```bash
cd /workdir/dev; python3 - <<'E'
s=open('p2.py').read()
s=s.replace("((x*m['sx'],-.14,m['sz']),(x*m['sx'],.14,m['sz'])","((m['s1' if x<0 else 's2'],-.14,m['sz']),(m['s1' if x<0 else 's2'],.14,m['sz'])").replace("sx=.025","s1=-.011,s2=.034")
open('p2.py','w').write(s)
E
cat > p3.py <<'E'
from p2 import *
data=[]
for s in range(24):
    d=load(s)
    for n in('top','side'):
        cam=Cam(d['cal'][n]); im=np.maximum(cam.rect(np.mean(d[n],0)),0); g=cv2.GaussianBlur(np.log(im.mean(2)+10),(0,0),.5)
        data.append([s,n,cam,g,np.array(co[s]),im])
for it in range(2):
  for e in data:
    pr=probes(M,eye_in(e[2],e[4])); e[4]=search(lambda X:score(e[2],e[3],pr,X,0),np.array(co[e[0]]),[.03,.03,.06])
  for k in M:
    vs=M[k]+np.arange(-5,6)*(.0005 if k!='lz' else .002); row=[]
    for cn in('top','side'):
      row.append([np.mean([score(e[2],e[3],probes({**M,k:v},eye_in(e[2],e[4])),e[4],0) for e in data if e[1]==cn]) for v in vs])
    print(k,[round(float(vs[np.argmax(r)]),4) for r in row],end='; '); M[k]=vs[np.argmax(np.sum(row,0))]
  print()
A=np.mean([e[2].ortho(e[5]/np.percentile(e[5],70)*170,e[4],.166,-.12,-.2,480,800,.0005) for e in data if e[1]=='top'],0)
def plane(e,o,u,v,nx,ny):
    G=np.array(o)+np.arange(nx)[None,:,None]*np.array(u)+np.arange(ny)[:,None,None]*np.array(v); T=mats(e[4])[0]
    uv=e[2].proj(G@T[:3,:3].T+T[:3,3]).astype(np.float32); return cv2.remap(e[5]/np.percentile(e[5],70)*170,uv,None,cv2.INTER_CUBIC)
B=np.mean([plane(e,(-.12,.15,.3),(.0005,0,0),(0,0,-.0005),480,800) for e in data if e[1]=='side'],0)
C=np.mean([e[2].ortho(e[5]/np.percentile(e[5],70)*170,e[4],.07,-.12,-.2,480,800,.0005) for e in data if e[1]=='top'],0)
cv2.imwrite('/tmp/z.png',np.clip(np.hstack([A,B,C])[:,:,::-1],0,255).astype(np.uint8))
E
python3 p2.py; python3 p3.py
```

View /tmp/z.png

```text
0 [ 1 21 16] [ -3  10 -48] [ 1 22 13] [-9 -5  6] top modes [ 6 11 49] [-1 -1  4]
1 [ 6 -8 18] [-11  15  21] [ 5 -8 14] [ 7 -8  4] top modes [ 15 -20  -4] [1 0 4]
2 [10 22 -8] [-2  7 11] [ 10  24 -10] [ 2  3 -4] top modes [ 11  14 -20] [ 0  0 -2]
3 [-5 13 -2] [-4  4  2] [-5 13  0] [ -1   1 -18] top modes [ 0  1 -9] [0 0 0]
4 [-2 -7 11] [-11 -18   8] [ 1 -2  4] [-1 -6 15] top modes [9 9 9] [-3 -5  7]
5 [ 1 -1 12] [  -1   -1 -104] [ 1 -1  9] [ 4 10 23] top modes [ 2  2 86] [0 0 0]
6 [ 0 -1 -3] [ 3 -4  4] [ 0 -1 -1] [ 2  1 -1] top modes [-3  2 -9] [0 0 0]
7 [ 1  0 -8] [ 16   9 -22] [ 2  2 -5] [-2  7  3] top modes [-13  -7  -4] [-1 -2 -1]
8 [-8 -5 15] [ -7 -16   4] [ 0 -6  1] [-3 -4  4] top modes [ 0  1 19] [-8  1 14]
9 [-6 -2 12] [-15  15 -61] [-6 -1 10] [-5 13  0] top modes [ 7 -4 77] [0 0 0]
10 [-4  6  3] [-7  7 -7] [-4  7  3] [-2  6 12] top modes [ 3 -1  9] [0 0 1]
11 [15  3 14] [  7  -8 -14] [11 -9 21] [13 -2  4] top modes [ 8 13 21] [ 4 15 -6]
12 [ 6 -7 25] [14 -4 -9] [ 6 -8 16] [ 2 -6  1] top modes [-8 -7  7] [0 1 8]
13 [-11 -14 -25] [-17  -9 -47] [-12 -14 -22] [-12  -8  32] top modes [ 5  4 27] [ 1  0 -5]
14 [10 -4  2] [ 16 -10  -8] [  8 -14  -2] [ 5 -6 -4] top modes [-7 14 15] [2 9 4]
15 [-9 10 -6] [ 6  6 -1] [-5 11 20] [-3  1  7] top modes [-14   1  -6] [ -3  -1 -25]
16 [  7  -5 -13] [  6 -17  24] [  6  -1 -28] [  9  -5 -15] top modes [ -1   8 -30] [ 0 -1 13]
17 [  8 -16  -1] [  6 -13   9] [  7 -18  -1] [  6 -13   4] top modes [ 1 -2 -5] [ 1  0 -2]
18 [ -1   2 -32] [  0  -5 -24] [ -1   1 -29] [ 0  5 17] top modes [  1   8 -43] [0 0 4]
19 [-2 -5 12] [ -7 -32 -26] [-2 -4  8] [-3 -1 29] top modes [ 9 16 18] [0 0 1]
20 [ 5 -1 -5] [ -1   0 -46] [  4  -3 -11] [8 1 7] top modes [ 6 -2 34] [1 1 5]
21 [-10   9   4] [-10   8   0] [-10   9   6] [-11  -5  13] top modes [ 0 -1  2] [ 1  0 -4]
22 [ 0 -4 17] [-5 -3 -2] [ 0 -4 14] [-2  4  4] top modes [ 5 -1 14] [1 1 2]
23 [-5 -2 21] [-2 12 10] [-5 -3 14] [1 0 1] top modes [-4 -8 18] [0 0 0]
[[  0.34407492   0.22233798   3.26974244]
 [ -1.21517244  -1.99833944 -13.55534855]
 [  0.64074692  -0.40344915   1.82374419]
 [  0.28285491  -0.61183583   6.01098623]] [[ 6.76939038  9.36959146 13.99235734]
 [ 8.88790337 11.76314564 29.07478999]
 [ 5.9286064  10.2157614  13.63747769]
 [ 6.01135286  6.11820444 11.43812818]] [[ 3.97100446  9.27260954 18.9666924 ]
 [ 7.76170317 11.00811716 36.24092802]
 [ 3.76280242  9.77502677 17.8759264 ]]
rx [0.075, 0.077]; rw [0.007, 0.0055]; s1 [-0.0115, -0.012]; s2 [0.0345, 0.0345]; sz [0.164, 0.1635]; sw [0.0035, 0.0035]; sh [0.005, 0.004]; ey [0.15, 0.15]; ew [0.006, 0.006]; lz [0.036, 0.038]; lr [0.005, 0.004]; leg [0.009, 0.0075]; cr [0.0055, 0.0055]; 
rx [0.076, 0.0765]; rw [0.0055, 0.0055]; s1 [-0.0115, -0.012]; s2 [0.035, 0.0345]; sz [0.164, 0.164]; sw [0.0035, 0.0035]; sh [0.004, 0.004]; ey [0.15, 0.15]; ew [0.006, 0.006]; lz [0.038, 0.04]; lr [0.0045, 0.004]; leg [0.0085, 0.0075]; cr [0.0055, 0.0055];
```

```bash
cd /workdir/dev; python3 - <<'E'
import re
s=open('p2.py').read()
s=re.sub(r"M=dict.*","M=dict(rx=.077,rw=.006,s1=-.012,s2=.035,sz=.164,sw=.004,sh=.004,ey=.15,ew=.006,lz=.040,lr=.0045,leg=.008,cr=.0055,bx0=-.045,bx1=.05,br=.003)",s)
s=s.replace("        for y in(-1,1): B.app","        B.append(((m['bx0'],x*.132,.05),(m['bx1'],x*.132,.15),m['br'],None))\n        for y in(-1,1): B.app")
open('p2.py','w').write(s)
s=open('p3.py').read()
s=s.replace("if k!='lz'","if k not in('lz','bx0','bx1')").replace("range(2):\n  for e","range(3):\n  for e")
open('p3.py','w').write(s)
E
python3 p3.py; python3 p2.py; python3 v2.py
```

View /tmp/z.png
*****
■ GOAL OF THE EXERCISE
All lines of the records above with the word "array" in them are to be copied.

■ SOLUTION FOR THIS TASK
        data.append([s,n,cam,g,np.array(co[s]),im])
    pr=probes(M,eye_in(e[2],e[4])); e[4]=search(lambda X:score(e[2],e[3],pr,X,0),np.array(co[e[0]]),[.03,.03,.06])
    G=np.array(o)+np.arange(nx)[None,:,None]*np.array(u)+np.arange(ny)[:,None,None]*np.array(v); T=mats(e[4])[0]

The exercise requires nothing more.